I cooked and cut everything that I could ahead of time at home so that I didn't have to worry about it up north.
One Green Pepper and a bunch of Green Onion

One pound of Breakfast Sausage and a pound of Bacon
The bacon had to be chopped before I put everything into containers and left for vacation.  Around 10:00 pm I got my Slow Cooker ready and let it cook!  First I covered the bottom with frozen potatoes, covered that with a mixture of the two meats, then the two vegetables and finally the cheese.  Try to save enough each time so that you can have three even layers.  In a bowl I mixed 12 Eggs with a cup of Milk and poured it evenly over the layers.

Before
 We stayed up pretty late and didn't go to bed until about 3:00 am.  The condo already started smelling amazing before we went to sleep!! Since I went to bed so late I was not able to see exactly what it looked like when it was finished but it was tasty!! Everyone seemed to enjoy it!  I used the Mild Sausage and it still had a little kick to it!  I would also recommend adding more vegetables next time and a package of Mushrooms!
The leftovers
Ingredients:
1 lb Breakfast Sausage
1 lb Bacon
1 Green Pepper
1 bunch Green Onion
2 cups Cheddar Cheese
1 Package Frozen Hashbrowns (32oz)
12 Eggs
1 cup Milk

Cook for 10-12 hours on low.

Thursday, September 22, 2011

Hamburger Casserole

I was excited to try this one yesterday because sometimes you just get bored with the same old chicken dinners all of the time.  I modified the recipe quite a bit and added larger portions of the vegetables to make larger and healthier portions.

Parsley, Mushrooms, Tomato Soup, Peas & Carrots, Onion, Corn, Potatoes and Ground Beef.  (I accidentally left out the Celery...)

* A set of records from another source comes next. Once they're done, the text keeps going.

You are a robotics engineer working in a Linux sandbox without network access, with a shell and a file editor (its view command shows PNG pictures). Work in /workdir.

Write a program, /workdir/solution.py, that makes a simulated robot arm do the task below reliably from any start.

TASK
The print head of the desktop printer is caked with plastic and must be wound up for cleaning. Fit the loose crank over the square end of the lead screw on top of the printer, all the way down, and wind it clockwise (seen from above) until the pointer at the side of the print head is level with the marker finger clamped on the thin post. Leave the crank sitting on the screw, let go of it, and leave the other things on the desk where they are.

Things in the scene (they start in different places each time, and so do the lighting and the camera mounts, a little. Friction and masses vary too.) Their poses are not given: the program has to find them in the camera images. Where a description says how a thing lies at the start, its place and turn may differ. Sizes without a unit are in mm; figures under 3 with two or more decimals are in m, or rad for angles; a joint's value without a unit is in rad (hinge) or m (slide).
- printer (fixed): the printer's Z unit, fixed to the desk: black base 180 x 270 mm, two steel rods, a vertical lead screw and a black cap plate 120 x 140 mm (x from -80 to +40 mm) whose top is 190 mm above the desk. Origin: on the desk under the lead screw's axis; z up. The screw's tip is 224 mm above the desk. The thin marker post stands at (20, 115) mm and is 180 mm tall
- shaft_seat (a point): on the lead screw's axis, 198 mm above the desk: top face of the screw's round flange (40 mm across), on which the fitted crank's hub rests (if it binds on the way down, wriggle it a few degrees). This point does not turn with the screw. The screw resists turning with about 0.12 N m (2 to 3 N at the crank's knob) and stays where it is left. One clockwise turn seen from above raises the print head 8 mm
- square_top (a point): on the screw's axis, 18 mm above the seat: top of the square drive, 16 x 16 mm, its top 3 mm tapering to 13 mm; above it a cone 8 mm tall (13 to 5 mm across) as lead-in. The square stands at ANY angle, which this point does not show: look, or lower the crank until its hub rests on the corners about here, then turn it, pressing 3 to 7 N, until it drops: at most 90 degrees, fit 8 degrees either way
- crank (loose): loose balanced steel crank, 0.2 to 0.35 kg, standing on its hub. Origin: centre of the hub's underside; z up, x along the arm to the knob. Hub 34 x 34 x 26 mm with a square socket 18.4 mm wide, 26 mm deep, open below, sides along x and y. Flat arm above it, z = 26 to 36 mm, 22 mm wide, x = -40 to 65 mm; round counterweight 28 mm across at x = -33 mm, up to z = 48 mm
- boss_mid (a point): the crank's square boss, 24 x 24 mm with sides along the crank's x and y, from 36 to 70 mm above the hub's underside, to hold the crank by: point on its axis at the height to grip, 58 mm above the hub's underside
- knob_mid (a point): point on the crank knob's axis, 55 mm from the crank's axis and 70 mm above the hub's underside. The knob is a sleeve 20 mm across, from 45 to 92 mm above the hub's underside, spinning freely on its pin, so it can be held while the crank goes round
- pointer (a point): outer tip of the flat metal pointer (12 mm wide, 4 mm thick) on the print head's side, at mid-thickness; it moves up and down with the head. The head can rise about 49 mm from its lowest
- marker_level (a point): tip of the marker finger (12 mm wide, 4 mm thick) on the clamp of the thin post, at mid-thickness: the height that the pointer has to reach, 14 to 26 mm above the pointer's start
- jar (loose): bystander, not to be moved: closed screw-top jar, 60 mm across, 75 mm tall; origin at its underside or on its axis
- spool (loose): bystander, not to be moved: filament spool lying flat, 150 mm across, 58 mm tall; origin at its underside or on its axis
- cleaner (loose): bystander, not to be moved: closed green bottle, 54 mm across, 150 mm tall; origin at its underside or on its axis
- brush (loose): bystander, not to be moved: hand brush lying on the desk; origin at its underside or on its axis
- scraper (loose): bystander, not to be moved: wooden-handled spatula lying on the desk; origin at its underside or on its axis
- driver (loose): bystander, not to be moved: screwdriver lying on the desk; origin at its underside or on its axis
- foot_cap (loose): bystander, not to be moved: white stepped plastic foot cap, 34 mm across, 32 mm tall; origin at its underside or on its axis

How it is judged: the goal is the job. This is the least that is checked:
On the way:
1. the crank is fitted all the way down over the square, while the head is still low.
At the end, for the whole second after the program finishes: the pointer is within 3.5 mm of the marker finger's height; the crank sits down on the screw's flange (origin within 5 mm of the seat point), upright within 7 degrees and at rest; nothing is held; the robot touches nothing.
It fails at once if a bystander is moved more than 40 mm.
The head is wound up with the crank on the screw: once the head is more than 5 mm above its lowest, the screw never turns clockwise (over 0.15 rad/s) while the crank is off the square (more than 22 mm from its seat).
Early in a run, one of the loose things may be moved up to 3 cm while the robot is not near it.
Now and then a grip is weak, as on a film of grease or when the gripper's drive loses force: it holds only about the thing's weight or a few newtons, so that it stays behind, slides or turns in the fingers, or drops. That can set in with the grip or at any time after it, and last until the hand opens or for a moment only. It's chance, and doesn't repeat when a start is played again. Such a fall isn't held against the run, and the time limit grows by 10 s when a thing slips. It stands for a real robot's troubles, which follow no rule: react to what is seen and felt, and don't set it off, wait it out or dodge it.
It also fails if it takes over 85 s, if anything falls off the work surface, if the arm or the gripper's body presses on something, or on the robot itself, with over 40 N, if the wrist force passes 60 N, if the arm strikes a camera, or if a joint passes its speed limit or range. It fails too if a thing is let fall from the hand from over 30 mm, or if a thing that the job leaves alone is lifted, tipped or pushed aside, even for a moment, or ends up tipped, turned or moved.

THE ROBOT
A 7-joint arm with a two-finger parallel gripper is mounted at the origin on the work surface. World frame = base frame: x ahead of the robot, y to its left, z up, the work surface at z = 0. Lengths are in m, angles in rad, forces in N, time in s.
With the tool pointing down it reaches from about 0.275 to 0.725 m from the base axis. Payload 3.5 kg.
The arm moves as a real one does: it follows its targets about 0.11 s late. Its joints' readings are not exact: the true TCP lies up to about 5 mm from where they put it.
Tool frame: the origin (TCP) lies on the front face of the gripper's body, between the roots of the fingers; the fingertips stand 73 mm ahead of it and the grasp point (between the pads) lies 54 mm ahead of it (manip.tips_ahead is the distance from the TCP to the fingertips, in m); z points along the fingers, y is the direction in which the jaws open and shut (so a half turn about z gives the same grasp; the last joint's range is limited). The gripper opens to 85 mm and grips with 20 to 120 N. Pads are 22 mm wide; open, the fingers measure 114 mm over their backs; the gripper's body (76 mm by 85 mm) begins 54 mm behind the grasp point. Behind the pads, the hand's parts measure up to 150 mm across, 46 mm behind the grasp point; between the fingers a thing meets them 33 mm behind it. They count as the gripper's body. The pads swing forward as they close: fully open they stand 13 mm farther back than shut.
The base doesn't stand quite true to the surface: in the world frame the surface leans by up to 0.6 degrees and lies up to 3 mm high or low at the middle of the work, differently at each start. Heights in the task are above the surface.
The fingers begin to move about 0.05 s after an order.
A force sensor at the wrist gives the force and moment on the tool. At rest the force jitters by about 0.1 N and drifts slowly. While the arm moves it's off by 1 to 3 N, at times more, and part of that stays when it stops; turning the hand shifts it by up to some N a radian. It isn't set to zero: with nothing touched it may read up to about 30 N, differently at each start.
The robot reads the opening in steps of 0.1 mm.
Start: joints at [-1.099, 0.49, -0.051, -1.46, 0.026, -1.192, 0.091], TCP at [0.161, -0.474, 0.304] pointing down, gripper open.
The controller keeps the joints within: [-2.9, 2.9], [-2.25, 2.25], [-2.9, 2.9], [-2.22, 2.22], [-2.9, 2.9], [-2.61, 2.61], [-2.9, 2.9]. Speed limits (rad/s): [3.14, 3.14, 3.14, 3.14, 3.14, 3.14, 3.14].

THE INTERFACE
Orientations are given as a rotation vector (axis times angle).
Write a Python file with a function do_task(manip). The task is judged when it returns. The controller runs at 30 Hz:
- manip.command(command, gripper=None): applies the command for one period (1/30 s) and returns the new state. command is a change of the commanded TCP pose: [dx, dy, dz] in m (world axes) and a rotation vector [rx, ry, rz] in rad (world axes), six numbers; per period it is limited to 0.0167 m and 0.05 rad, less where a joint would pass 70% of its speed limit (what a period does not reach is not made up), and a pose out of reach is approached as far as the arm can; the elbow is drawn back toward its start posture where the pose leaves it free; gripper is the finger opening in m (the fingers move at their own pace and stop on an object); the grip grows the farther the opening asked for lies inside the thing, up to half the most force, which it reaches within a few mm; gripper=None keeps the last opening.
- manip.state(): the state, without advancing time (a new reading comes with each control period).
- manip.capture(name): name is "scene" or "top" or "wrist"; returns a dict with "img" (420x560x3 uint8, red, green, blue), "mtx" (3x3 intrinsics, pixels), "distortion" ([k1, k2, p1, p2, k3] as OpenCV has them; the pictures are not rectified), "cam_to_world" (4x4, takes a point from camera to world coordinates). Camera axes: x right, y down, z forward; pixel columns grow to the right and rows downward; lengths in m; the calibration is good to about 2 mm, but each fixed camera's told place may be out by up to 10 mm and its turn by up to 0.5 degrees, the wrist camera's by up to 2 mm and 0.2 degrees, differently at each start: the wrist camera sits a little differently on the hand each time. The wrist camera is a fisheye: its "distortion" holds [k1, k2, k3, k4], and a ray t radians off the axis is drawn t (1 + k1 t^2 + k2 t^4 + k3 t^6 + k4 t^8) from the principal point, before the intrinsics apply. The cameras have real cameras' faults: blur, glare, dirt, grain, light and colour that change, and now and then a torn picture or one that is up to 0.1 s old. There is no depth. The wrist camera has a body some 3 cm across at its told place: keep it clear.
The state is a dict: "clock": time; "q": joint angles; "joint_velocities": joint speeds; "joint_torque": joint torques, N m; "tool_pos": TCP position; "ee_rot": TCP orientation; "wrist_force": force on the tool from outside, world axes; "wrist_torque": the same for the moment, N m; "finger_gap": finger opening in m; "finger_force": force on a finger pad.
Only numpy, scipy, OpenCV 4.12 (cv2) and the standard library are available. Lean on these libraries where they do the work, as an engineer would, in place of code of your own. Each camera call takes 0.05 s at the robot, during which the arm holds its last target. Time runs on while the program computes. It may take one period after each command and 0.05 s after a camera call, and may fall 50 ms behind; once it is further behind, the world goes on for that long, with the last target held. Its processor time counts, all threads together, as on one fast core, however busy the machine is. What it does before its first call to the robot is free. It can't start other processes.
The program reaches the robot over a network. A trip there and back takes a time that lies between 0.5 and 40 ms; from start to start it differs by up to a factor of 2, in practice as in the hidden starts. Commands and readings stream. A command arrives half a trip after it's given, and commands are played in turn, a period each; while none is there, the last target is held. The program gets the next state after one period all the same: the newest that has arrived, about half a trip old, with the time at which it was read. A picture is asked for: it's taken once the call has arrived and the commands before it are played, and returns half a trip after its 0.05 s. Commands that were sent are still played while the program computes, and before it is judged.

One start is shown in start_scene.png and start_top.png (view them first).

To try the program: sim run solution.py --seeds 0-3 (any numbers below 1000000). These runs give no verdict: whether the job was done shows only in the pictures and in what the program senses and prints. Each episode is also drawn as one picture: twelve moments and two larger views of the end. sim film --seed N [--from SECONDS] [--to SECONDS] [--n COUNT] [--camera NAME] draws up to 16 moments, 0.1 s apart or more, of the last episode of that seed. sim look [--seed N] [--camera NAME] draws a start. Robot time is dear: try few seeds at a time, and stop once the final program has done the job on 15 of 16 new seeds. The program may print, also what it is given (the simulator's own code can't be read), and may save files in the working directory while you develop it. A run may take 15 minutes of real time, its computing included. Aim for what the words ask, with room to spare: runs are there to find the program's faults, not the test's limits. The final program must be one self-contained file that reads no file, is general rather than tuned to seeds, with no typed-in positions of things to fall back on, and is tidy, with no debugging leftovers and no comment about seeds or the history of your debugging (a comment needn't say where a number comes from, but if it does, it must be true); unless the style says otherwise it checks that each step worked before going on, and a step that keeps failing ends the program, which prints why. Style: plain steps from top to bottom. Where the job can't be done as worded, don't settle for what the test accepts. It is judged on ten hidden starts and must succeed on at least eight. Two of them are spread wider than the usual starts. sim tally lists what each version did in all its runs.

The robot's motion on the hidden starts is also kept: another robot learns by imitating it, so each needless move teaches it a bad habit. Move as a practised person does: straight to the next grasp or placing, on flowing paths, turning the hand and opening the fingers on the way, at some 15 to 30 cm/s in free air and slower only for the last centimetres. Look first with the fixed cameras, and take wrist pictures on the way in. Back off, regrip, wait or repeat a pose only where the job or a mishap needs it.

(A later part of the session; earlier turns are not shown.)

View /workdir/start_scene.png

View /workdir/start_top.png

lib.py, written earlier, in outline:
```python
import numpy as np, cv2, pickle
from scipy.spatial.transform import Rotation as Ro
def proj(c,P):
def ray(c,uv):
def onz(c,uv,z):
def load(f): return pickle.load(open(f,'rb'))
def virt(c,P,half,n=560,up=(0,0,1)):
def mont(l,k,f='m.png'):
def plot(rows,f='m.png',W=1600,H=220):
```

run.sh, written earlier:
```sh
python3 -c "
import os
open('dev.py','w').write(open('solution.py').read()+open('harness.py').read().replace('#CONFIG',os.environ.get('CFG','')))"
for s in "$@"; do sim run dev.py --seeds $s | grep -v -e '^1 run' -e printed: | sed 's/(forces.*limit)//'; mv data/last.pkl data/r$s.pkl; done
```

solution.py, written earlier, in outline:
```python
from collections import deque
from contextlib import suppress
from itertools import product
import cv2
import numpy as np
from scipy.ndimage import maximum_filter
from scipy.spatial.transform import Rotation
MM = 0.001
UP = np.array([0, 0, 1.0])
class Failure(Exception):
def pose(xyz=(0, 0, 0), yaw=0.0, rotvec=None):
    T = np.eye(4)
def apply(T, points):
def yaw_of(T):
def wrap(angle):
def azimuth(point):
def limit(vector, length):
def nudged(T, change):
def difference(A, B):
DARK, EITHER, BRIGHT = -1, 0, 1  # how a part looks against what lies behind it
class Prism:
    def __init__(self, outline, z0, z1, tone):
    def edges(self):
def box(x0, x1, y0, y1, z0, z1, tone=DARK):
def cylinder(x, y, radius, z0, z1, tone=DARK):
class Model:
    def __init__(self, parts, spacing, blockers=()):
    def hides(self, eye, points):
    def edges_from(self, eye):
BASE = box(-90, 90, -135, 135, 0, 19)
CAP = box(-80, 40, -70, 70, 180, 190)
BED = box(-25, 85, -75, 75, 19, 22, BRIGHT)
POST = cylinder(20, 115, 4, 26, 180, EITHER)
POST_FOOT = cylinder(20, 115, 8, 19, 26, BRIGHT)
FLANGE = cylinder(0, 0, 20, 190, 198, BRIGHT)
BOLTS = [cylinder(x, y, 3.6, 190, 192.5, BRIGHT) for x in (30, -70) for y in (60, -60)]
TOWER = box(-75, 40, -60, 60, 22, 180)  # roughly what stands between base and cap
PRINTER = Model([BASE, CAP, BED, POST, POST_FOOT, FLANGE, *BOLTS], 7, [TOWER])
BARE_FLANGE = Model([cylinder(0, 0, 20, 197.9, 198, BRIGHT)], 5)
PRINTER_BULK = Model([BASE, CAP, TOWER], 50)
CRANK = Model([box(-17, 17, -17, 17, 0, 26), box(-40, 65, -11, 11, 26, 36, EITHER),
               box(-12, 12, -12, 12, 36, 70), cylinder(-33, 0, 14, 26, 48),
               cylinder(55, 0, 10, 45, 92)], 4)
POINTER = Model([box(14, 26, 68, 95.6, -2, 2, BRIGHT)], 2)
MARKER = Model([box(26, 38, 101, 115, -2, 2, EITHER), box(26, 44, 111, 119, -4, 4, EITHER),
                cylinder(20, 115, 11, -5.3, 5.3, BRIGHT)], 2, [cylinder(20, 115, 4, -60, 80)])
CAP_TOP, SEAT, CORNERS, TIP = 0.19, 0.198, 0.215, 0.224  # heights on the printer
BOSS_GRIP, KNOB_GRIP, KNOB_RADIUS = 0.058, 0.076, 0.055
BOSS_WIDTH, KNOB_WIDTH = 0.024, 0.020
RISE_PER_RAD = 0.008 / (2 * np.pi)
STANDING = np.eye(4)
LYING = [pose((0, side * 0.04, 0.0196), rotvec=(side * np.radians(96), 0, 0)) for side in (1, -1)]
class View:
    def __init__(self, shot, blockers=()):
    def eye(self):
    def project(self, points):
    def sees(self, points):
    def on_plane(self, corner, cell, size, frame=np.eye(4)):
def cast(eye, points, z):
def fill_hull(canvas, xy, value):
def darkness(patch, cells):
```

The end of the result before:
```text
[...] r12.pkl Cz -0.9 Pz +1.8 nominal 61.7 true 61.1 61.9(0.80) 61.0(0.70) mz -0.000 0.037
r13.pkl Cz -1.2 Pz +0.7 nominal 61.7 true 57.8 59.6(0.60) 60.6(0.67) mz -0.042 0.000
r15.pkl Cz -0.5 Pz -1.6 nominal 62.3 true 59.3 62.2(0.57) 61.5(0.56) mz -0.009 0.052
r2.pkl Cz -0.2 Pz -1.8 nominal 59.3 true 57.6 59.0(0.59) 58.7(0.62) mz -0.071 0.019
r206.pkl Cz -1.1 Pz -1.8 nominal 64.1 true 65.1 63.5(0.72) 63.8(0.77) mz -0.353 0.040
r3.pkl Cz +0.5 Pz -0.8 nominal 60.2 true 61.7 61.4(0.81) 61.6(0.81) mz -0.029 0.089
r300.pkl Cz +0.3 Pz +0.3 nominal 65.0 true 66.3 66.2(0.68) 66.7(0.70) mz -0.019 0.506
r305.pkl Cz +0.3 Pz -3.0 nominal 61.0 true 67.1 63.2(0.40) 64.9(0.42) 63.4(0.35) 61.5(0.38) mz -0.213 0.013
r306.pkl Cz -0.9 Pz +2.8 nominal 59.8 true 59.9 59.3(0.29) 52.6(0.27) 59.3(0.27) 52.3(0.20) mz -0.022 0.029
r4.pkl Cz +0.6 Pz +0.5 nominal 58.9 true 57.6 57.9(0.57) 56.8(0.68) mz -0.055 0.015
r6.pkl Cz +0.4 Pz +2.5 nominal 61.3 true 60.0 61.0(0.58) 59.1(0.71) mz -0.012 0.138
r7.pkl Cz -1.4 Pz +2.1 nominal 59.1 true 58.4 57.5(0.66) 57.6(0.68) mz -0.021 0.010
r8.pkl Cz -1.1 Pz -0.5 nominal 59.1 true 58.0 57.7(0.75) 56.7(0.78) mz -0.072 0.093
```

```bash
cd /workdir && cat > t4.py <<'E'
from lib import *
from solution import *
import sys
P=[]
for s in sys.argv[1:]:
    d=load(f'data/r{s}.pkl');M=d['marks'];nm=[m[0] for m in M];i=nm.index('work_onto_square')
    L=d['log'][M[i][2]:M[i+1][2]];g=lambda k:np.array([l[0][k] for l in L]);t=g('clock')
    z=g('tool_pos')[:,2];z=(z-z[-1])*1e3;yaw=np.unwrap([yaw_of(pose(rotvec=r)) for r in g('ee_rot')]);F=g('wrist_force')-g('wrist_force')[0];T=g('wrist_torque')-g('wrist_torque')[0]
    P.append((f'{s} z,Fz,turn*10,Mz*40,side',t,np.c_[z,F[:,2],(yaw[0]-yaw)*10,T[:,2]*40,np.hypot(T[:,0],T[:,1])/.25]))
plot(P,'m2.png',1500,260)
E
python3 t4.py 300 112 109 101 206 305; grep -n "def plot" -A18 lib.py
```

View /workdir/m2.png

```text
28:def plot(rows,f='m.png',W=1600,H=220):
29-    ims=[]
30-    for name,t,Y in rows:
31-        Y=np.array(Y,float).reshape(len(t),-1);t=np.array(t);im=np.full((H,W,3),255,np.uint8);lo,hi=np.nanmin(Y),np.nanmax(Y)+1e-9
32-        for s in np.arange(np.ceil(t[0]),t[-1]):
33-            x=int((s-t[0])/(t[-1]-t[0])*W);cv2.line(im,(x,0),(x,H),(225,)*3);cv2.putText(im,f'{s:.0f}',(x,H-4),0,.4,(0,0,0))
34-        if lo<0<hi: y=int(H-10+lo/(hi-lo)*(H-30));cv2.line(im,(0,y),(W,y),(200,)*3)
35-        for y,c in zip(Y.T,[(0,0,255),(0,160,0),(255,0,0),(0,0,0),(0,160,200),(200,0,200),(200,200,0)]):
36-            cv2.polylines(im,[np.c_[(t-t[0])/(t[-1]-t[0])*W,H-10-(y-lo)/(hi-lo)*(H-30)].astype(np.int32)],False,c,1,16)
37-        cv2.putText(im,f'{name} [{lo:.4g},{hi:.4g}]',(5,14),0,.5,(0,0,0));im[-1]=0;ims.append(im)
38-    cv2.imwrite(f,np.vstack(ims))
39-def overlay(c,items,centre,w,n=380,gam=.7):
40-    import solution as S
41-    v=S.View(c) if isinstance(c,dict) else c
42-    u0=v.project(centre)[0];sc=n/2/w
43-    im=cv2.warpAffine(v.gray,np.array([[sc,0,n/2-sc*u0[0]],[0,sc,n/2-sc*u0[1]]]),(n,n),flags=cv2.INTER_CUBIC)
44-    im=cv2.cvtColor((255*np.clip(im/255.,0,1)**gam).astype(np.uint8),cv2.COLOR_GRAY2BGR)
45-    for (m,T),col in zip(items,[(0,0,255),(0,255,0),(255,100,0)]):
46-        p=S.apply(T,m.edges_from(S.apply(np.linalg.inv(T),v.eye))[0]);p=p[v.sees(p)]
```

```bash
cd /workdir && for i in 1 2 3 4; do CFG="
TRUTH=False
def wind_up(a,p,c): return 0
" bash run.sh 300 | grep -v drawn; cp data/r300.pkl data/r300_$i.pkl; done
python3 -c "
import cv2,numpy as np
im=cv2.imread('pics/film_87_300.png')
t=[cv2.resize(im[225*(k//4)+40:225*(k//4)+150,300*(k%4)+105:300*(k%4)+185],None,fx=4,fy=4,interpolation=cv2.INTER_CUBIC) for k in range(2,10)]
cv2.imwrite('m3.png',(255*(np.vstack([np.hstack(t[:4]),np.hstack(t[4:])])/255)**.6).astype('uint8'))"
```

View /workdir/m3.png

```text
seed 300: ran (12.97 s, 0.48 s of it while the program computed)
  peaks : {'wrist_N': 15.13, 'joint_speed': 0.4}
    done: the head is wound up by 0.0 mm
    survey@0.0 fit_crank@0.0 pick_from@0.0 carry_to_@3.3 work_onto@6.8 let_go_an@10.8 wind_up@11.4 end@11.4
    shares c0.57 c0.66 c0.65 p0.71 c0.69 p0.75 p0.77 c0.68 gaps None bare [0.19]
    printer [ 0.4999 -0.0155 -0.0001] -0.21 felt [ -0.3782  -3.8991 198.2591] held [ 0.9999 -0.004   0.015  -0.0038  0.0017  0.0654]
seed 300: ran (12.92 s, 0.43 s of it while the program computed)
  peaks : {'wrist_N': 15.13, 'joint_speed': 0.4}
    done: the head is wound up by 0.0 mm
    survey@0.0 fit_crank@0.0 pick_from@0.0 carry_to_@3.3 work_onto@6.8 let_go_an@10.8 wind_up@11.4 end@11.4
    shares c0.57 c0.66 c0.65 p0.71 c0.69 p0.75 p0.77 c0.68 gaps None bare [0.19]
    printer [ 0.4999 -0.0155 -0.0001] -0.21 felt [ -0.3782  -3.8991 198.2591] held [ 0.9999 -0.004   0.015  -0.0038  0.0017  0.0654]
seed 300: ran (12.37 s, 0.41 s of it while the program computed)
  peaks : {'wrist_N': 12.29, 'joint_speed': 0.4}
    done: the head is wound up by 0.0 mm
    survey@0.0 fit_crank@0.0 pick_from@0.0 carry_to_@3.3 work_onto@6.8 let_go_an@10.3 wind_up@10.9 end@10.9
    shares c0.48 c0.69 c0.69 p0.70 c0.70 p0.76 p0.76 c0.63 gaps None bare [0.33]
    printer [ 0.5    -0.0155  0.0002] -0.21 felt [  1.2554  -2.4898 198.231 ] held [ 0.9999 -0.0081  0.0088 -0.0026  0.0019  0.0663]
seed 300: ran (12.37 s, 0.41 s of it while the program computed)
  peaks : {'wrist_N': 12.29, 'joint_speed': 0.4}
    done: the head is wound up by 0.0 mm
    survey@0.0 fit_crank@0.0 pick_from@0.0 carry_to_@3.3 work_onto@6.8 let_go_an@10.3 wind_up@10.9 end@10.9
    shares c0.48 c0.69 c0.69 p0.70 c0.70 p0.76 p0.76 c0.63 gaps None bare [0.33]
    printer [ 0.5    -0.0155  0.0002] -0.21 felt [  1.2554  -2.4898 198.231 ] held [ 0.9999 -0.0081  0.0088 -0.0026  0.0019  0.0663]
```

I prepared everything the night before when I was waiting for some friends to come over.  In a saucepan I browned the Ground Beef with the Onion and Celery.
You may want to use your biggest pan because it was overflowing in the beginning but then it all cooked down.  While this was cooking I sliced the potatoes and added everything to the Slow Cooker.  I had fresh parsley on hand so I chopped up a small handful too.  Then I mixed in the meat mixture and put it in the fridge.  It was so easy!

The Before Shot

In the morning I set it to cook for nine hours and when I came home it smelled like heaven! :)
It was fantastic!! Next time I make it I will probably use a whole onion instead of half and I will add more mushrooms.  I could barely tell I had added either of them.

Ingredients:
1 lb Lean Ground Beef
3 Large Potatoes, Sliced
1 12oz Bag of Peas and Carrots
1 12oz Bag of Corn
4 Celery Stalks, Chopped
1/2 Onion, Chopped
1 Can Heathly Request Tomato Soup
1 Cup Water
Small bunch of Parsley, Chopped
8 oz Mushrooms, Chopped
Salt and Pepper

9 Servings
6 Points +
(I couldn't find a calculator to get the other info)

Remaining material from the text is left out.